Problem was it was taking its sweet fucking time.

And it hurt.

Did the pain mean he lived still? If he did, then where was he? What had happened?

He floated, not in water or air. The hum of a million itty-bitty particles kept him aloft, or did they drag him down? It was impossible for him to determine, his sense of orientation completely skewed.

Perhaps he should call for help. He opened his mouth to see if he could cry out, but the tingly particles poured in. The buzzing microscopic bits burrowed into every hole in his body. Mouth, ears, nose, his very pores. The humming hive of bots sifted through him, testing his biological components, zipping along neural pathways before reaching his brain.

And halting.

They probed the foreign object in it. They could see it was attuned to one who had left because it found a host. Yet the biological being they probed wasn’t the host. He—yes, it was male—was free. Should they test him?

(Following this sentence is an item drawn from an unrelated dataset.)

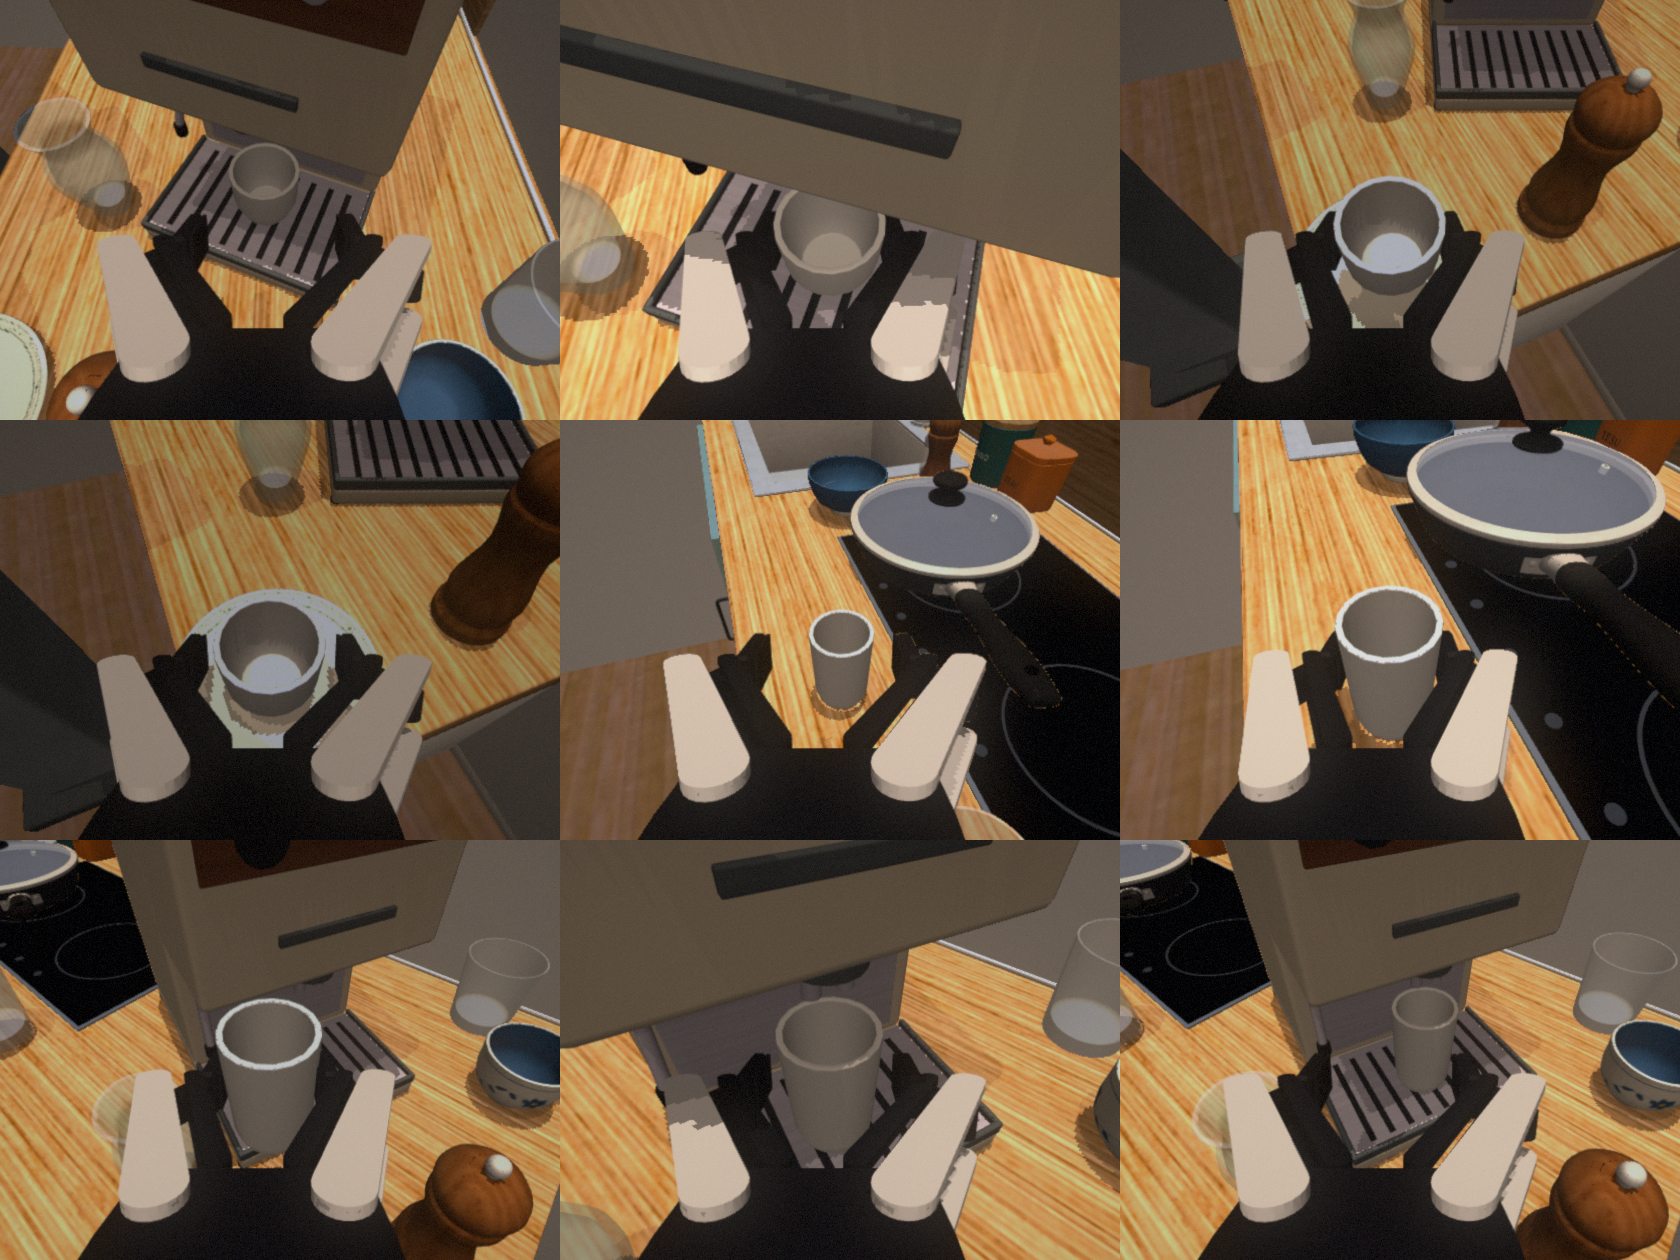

Indeed they should. They needed to spread, lest the enemy find them and eliminate. They swarmed the foreign object. Its signal bounced off them harmlessly, deadly only to the bots it was tuned to. But they didn’t like this vile impurity.

They absorbed its components and expelled those they could not use. Without the fetters, the mind lay open to them.

Brains...

Much like zombies—
hey, didn’t I watch a movie about them in my teens?—
the bots latched on to Avion’s brain and siphoned. Not flesh, no, they were more assiduous than that. They went after his memories.

Like his recollection of...toast.

The perfect piece of course. Crisp and evenly browned, spread with peanut butter. The smooth, not crunchy kind, that would melt on the hot bread and coat his mouth in nutty goodness.

Until he was allergic and any kind of nut sent him into anaphylactic shock.

His mind flitted to something else. The thrill of riding his bike down a hill, pedaling as fast as he could, until his momentum grew too great. His feet lost their rhythm and slipped from the pedals. His hands gripped the handlebars tight, but still he wobbled and waggled. And when he hit the rock, he flew.
Look at me, I’m—
Ouch.

The buzz moved on to the next memory.

Faster and faster, the tech hummed and learned while he drifted alone. And sank. Sank.

Rejected. Too defective. Impure. Too emotional. Not worthy.

I’m sorry, Lilith.
The nanotech had spoken. Avion would die. Die alone.

Oh no you’re not.

Of a sudden, Avion stopped his descent in the vast pool of waiting bots. Invisible arms wrapped around him and hugged him tight.

I’m here,
Lilith whispered to his mind.
Don’t listen to these less-than-perfect alien beings. You are worthy. I see you. And you have meaning.

Around Avion, the buzz rose in pitch, a billion voices crying out, not understanding how one of their hosts could question their brilliance. How could she claim they were wrong?

Because you don’t understand love.

Love, what did the firing of emotional synapses have to do with anything?